Figure 2Oral glucose tolerance tests (OGTTs) and insulin tolerance tests (ITTs) in ovariectomized mice. OGTT and ITT in wild‐type (WT; white circles and bars), green fluorescent protein inserted into the glucose‐dependent insulinotropic polypeptide (GIP) locus, in which the GIP locus was reduced (GIPgfp/+; gray circles and bars) and absent (GIPgfp/gfp; black circles and bars) mice. OGTTs were carried out at (a–c) 17 weeks‐of‐age in cohort 1 (n = 6) and (e–g) 37 weeks‐of‐age in cohort 2 (n = 7). ITTs were carried out at (d) 24 weeks in cohort 1 (n = 4‐6) and (h) 40 weeks in cohort 2 (n = 7). (a,e) Blood glucose levels, (b,f) plasma insulin levels during OGTTs, (c,g) plasma total GIP levels during OGTTs and (d,h) blood glucose levels during ITTs as the percentage change from fasting glucose levels.
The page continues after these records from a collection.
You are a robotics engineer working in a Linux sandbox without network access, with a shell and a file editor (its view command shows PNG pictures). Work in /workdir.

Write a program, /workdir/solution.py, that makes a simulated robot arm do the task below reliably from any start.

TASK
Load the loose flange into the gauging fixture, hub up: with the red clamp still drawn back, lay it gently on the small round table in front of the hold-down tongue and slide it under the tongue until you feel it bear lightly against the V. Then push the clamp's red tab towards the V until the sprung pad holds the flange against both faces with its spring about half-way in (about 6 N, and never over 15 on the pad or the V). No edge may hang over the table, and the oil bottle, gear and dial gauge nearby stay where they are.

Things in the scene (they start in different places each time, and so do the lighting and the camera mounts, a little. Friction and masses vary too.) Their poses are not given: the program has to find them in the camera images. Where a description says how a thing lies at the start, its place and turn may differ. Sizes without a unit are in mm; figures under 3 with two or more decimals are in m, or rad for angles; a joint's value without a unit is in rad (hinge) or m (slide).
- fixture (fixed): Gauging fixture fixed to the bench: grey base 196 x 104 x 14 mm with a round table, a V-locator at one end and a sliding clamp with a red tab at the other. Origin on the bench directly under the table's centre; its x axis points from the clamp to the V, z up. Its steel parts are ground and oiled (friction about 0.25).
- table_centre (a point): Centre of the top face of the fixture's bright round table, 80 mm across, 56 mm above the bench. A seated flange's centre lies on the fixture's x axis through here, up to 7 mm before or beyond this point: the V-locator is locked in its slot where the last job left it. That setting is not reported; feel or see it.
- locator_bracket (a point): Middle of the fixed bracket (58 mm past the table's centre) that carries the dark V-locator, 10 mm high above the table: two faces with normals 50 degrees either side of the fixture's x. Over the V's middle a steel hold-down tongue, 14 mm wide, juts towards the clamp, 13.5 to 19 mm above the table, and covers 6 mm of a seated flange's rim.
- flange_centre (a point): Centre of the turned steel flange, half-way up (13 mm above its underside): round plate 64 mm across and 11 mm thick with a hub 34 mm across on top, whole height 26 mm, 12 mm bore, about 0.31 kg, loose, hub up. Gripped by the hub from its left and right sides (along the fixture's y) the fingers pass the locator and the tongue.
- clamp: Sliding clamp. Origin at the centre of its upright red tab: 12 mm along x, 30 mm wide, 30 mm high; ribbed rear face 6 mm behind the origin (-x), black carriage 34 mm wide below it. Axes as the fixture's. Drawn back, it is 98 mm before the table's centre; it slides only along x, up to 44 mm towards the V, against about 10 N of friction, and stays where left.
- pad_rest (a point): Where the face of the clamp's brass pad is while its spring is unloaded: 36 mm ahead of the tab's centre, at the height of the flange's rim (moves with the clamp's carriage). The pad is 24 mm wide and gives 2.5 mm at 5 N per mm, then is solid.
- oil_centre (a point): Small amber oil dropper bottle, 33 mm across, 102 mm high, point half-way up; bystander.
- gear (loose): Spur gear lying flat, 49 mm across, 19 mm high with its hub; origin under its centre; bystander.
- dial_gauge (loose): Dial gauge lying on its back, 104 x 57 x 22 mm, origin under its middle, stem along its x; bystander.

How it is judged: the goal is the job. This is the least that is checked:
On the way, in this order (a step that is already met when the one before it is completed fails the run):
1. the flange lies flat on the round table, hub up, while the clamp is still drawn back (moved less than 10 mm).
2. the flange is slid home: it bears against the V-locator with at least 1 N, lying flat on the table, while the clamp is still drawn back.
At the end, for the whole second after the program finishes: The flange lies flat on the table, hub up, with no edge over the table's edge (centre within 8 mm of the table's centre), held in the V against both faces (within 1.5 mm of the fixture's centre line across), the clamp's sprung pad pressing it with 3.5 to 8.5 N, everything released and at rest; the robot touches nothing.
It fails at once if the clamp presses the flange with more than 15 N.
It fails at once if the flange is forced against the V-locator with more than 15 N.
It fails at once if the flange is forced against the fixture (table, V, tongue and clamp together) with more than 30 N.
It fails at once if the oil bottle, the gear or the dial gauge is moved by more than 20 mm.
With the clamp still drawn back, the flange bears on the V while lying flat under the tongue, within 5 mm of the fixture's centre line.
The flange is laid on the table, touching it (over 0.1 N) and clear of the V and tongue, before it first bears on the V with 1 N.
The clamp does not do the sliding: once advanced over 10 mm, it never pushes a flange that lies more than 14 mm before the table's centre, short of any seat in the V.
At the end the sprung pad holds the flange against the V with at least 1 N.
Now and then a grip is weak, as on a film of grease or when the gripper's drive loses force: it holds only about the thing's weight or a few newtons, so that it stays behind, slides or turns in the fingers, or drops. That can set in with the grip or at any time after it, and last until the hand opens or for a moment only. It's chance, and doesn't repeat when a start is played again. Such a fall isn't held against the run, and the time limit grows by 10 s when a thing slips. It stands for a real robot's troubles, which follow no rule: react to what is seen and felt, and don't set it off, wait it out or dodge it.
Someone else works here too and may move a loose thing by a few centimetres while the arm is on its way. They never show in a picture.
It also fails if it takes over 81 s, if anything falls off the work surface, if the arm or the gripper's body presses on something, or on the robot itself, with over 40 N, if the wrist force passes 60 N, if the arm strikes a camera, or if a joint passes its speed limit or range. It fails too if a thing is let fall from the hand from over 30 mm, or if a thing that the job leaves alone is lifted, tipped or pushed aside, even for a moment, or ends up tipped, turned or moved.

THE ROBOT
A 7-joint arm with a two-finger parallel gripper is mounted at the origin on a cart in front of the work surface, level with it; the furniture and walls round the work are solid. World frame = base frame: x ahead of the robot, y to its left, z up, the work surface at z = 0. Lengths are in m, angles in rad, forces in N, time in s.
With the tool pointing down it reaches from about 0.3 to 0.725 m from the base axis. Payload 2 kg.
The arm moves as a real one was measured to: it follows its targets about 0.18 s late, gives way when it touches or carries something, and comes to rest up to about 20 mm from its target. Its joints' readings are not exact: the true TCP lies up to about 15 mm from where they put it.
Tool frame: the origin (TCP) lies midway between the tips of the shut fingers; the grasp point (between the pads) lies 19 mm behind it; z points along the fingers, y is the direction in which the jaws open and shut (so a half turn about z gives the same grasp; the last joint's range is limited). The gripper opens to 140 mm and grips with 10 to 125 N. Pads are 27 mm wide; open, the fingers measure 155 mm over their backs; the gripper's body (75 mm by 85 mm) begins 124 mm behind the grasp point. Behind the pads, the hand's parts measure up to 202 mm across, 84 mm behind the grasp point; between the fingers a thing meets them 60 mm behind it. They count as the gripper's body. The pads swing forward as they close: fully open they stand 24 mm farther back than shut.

The area under the curves (AUC) are shown in the upper right panel of each figure. *P < 0.05, **P < 0.01, ***P < 0.001 compared with WT. NS, not significantly different.
Bone analysis in ovariectomized mice
| WT | GIPgfp/+ | GIPgfp/gfp | |
|---|---|---|---|
| Body length (cm) | 9.4 ± 0.02 | 9.4 ± 0.06 | 9.4 ± 0.07 |
| Body weight (g) | 25.5 ± 0.82 | 25.8 ± 1.02 | 23.5 ± 0.72 |
| BMD (g/cm2) | 22.2 ± 1.1 | 23.6 ± 1.5 | 20.7 ± 1.3 |
| Whole BMD (mg/cm3) | 360.3 ± 28.2 | 325.5 ± 8.0 | 308.4 ± 19.6 |
| Cortical BMD (mg/cm3) | 358.9 ± 22.7 | 331.7 ± 9.3 | 332.8 ± 6.3 |
| Cancellous BMD (mg/cm3) | 287.8 ± 63.7 | 148.3 ± 14.3 | 104.4 ± 22.4 |
| Cortical thickness (cm) | 0.074 ± 0.008 | 0.066 ± 0.009 | 0.038 ± 0.001 |
| Plasma osteocalcin (ng/mL) | 47.8 ± 3.1 | 40.1 ± 3.2 | 29.4 ± 2.1 |
| Plasma CTx (ng/mL) | 16.9 ± 0.71 | 17.0 ± 0.53 | 17.9 ± 0.51 |
Data presented as the mean ± standard error of the mean. BMD, bone mineral density; CTx, C‐terminal telopeptide of type I collagen. *P < 0.05 versus wild‐type mice (WT). **P < 0.01 versus WT. ***P < 0.05 versus green fluorescent protein (GFP) inserted into the glucose‐dependent insulinotropic polypeptide (GIP) locus, in which the GIP locus was reduced (GIPgfp/+) and absent (GIPgfp/gfp) mice.